Со времени моего возвращения из Испании я провёл в Италии меньше года и только последние несколько месяцев в Риме. Мой триумф, состоявшийся в ту осень, был довольно роскошный, хотя и не на том уровне, что четыре предыдущих. Предлагалось много развлечений для публики, и хотя ничего такого захватывающего типа большого морского сражения на искусственно созданном озере не было, зато состоялись замечательные травли диких зверей, в которых оказались убиты четыреста львов, и впервые в Риме выставили напоказ жирафа. Эти зрелища и развлечения, на которых я чаще всего должен был присутствовать (хотя меня ожидали дела гораздо более важные), напомнили мне о тех довольно далёких днях, когда я служил эдилом вместе с Бибулом и, одолжив крупные суммы денег, устроил такие представления, каких Рим никогда прежде не видел, и закончил их рискованным делом: восстановил запрещённые в то время памятники Марию. Тогда я впервые услышал, как толпы людей с энтузиазмом и восторженным изумлением кричат имя «Цезарь», и воспарил духом. Сейчас такие приветственные возгласы звучат каждый день, и, если случится, что я в чём-то не проявлю своего сверхчеловеческого величия или щедрости, люди сочтут себя обманутыми. Они вознесли меня на такую высоту, которая труднодоступна для любви, но вполне доступна для зависти. Я буду чувствовать себя гораздо счастливее среди моих солдат. А что касается римлян, то я сомневаюсь, что когда-нибудь снова смогу пробудить в них неподдельный экстаз, разве что после моей смерти.
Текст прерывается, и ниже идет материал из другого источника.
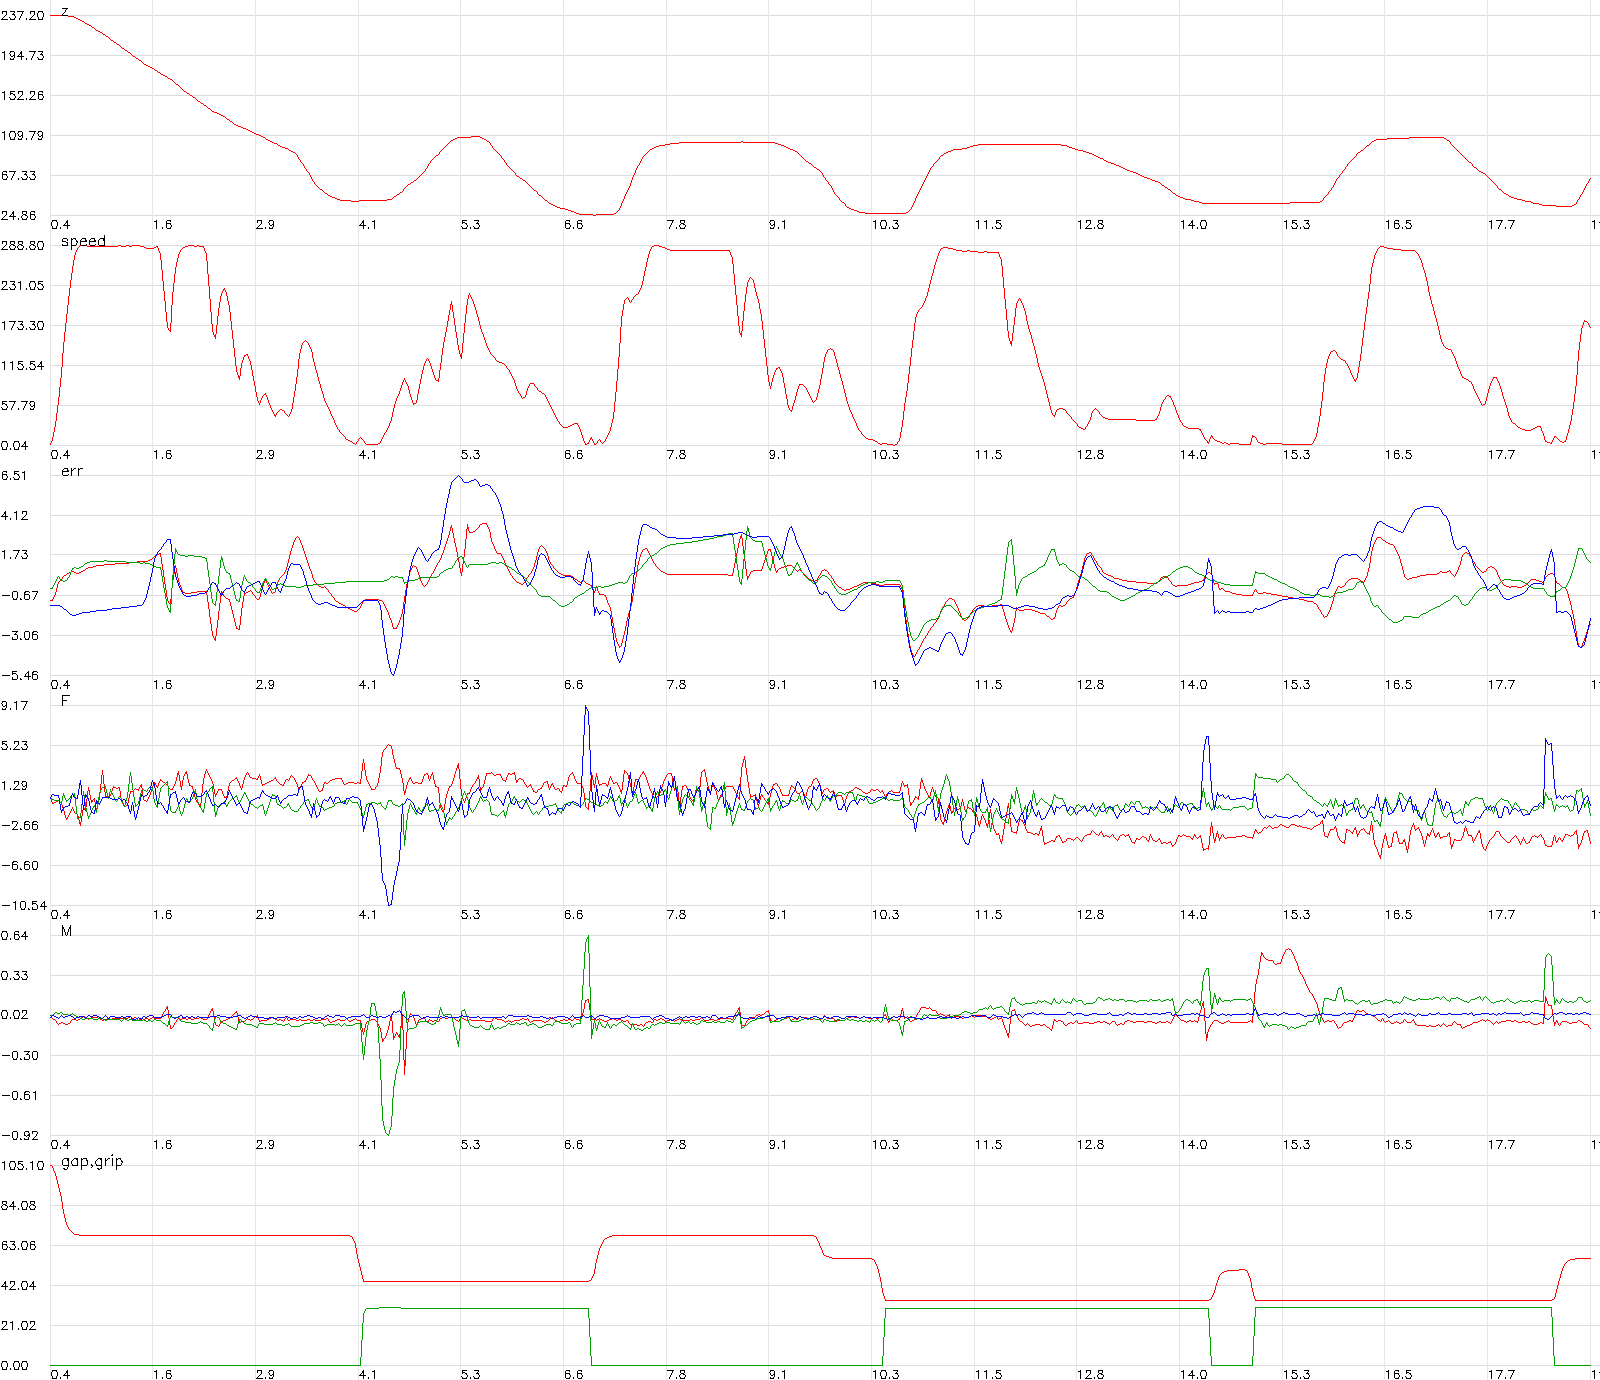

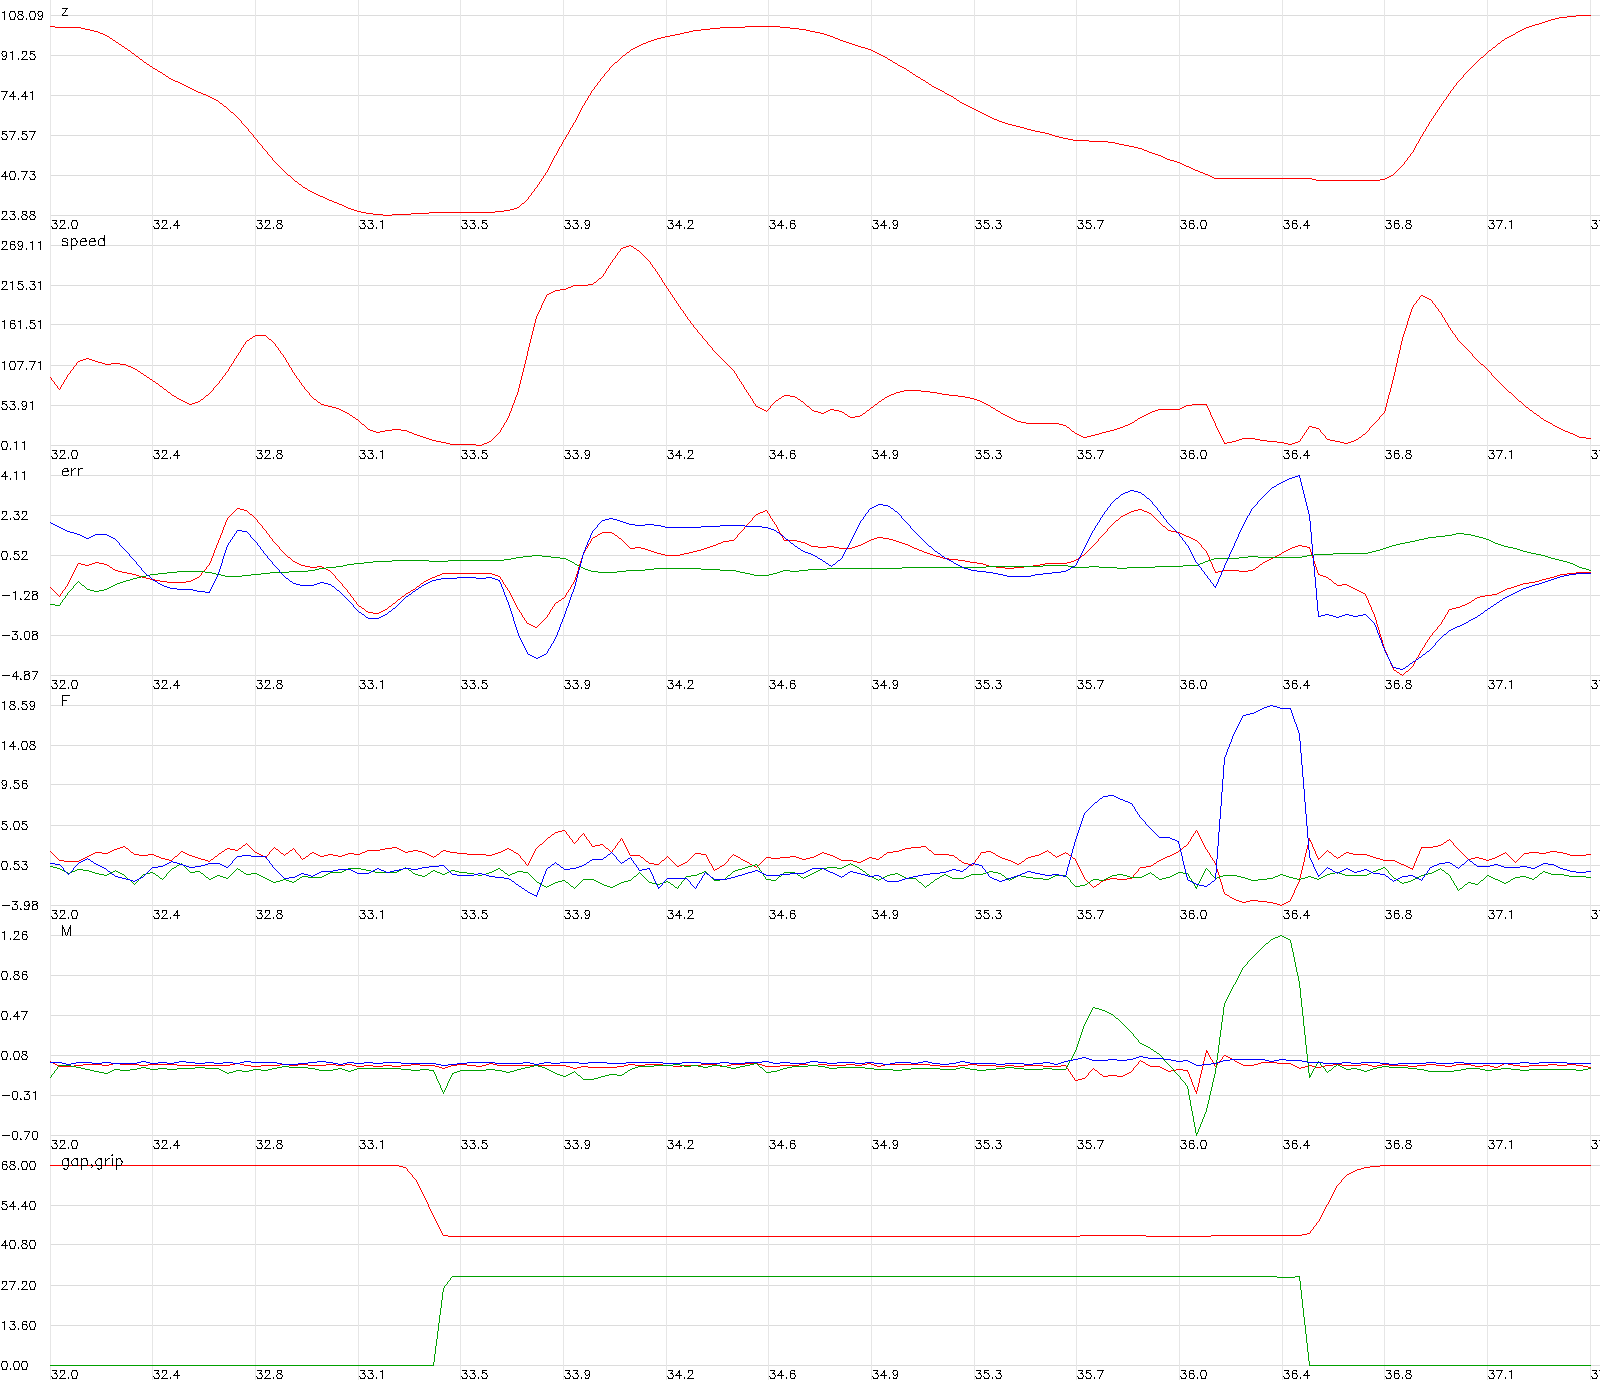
Во время испанского триумфа дали о себе знать недовольные, и один из трибунов имел даже наглость остаться сидеть, когда я проходил мимо него. Несомненно, кое-кто считает, что своим триумфом по случаю победы над армиями, которыми командовали сыновья Помпея, я оскорбил память самого Помпея. Конечно, никто из тех, кто хоть немного знает меня, не посмел бы поддержать эту идею. Никогда, ни в одном официальном заявлении я не упоминал о победе при Фарсале. После неё кто-то из моих сторонников снёс статуи Помпея в Риме. Недавно я все эти статуи вернул на их прежние места. А свой триумф я отпраздновал, чтобы отметить конец гражданской войны и чтобы лишний раз подчеркнуть, что те, кто постоянно разжигал бойню, недостойны того уважения, которым пользуются все граждане Рима. И я хотел восславить армию, победившую в тягчайшем из всех сражений, в которых она когда-либо принимала участие.